David Childress edited Anti-Gravity and the World Grid, which brought together articles by Cathie, Hagens, Hero, Leviton and Zink; and distributes the EarthStar globe and other titles of interest.
 

José Arguelles assigned the twenty Mayan day glyphs to the Earth in his Dreamspell game.
 

Krsanna Duran writing in Perceptions presents a system of mapping the earth using the 20 Mayan glyphs; her system differs from Jose’s system. She divides the twenty points into five inter-penetrating tetrahedra.

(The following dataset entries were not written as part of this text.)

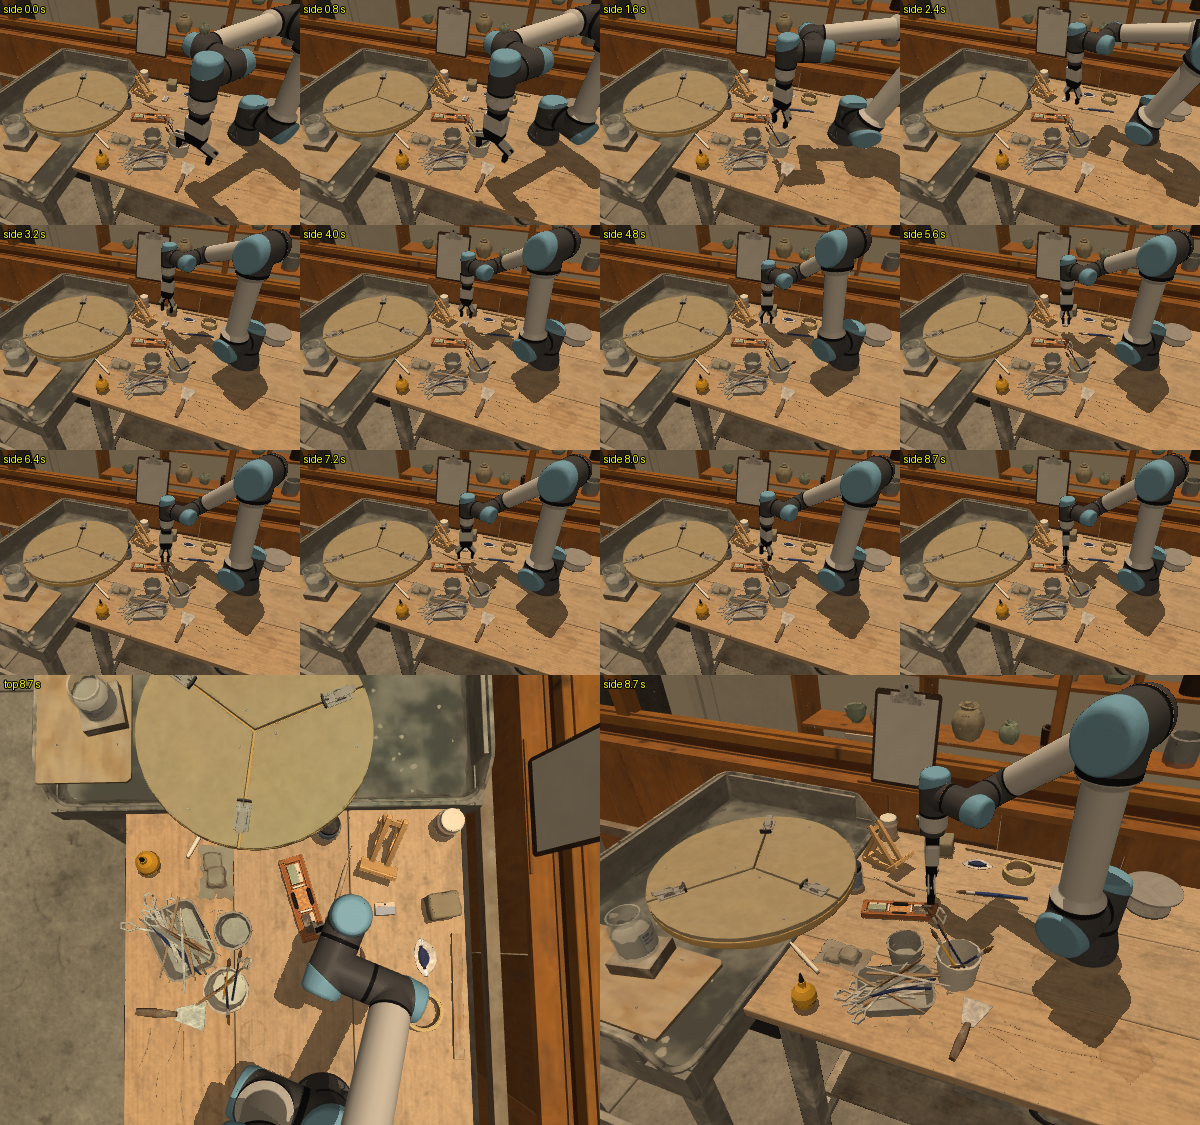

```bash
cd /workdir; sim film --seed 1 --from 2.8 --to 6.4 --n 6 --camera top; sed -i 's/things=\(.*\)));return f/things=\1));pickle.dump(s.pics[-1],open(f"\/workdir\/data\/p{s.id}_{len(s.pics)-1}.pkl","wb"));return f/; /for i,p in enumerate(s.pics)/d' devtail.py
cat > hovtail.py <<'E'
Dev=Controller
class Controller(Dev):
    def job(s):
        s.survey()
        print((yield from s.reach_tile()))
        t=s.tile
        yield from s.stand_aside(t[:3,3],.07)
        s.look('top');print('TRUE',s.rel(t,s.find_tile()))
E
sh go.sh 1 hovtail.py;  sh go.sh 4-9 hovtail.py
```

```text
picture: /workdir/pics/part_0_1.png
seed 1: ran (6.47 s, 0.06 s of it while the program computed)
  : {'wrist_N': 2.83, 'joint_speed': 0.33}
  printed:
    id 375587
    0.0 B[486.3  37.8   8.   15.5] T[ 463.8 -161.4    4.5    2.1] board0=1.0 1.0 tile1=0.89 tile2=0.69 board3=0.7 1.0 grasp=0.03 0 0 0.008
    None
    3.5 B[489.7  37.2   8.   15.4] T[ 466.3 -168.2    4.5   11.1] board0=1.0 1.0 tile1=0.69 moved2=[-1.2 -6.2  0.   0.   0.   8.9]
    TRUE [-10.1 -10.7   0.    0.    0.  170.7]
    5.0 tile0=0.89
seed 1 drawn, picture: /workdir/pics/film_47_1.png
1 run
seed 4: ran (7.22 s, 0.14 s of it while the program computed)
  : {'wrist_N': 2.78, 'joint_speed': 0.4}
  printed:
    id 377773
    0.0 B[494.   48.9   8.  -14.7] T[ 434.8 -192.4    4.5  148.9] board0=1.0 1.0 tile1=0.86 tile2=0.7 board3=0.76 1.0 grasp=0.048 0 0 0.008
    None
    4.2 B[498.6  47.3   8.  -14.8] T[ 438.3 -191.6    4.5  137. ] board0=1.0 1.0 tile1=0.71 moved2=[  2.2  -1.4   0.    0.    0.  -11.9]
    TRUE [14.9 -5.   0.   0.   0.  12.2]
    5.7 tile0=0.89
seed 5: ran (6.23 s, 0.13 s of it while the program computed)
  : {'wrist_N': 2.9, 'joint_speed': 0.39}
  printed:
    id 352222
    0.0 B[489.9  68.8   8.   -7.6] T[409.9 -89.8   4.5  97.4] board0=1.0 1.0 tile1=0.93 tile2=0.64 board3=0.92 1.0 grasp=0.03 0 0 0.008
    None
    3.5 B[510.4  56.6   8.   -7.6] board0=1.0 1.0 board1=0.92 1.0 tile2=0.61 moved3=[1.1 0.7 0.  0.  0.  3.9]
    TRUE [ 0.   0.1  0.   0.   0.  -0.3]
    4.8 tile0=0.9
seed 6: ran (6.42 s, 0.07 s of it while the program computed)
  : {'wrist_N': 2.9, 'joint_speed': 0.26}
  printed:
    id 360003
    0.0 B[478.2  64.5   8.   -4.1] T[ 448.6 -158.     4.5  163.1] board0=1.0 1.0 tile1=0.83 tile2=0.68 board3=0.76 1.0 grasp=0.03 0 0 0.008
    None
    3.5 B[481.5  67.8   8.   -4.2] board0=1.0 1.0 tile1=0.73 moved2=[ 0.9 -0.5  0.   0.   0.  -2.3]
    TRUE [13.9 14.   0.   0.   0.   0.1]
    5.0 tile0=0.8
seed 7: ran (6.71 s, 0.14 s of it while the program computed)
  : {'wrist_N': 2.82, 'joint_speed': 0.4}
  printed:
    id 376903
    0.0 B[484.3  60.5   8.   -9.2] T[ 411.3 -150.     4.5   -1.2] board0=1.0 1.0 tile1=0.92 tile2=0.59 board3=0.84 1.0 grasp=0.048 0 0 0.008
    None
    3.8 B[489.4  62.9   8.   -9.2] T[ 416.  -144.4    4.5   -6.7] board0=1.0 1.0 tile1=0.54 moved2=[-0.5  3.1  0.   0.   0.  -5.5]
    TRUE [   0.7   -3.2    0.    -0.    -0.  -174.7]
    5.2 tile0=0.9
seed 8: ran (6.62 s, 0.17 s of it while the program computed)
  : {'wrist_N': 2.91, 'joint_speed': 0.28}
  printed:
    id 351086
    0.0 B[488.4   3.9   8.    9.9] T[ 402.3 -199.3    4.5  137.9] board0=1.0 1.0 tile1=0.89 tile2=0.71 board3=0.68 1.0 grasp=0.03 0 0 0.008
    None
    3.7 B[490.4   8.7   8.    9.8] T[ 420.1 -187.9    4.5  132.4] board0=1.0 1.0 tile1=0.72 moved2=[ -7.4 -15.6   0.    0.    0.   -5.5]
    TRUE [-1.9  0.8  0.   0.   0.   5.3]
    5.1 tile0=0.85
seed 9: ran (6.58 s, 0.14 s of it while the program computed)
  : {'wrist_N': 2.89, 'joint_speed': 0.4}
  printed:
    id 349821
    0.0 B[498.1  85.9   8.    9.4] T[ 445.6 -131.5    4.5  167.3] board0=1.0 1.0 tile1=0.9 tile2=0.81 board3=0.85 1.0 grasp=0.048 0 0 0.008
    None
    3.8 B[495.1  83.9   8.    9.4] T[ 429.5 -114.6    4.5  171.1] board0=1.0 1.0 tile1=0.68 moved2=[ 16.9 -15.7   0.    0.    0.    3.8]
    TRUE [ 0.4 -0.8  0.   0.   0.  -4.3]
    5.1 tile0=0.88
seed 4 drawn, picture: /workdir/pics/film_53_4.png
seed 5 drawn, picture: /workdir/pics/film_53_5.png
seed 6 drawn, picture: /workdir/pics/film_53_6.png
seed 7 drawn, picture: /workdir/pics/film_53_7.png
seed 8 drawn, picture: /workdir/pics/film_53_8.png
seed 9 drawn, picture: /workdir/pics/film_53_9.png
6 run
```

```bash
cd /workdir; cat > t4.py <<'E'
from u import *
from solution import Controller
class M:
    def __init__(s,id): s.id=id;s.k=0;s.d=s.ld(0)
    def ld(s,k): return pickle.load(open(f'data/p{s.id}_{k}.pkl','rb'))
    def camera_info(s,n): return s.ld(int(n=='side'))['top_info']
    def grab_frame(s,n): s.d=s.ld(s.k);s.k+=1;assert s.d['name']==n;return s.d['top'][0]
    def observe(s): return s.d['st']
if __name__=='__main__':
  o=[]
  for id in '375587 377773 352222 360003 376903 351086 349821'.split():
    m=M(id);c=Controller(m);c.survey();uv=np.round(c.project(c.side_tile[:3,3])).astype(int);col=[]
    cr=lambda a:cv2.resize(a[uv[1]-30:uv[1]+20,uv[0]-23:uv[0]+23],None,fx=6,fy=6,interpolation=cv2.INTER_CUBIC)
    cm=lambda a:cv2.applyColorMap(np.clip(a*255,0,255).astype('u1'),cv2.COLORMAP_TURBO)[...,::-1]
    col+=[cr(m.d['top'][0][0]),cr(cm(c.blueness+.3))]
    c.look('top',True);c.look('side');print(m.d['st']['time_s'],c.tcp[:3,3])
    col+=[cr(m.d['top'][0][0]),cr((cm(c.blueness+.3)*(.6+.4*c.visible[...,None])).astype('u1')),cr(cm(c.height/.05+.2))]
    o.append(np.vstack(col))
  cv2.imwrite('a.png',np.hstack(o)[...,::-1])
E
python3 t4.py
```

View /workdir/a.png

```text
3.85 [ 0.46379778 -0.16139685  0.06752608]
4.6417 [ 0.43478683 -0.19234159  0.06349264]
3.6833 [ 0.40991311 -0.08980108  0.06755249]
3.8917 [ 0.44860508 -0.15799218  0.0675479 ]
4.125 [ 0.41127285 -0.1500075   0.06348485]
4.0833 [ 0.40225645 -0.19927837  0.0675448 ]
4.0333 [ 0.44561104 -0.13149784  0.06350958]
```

Dorothy Leon - Able to see the energy lines, her map of western North America "The Wheel with Nineteen Spokes" she first released in Triangle from Mountains under the name Katrina (now out of print). [She sums up Triangle in Thirteen Steps of Ascension.] Her map corresponds closely with world grid points 8 and 19. It was redesigned slightly and published in 1995 by Aumear True under the name, "EarthStar North America".

Peter Champoux inspirator for ArkHom, a geometric map of the eastern United States, which nests within the earth grid. Peter is actively seeking to install monuments at key sites.
 

Aumear True publisher of the EarthStar globe and EarthStar North America. Aumear realized that Dorothy’s Wheel with Nineteen Spokes plus the Grand Tetons at the center, equals 20, and he correlated the 20 Mayan day glyphs to the Wheel.
 

Paul Devereux one of the greatest contributors to the science of geomancy, just retiring from 20 years editing The Ley Hunter journal. "Let my last editorial statement on our subject area be to point out that geomancy is in fact moving into a more modern, westernized area of concern (the only way our culture will absorb the geomantic lessons that have to be learned) that we could best describe as "cognitive".

 

It brings earth mysteries into the arena of consciousness studies (I know this is a difficult transition for many people). [The Ley Hunter #124, Winter 1995/ 96 page 1]. (Paul is not directly tied to the world grid theory, but still merits mention here).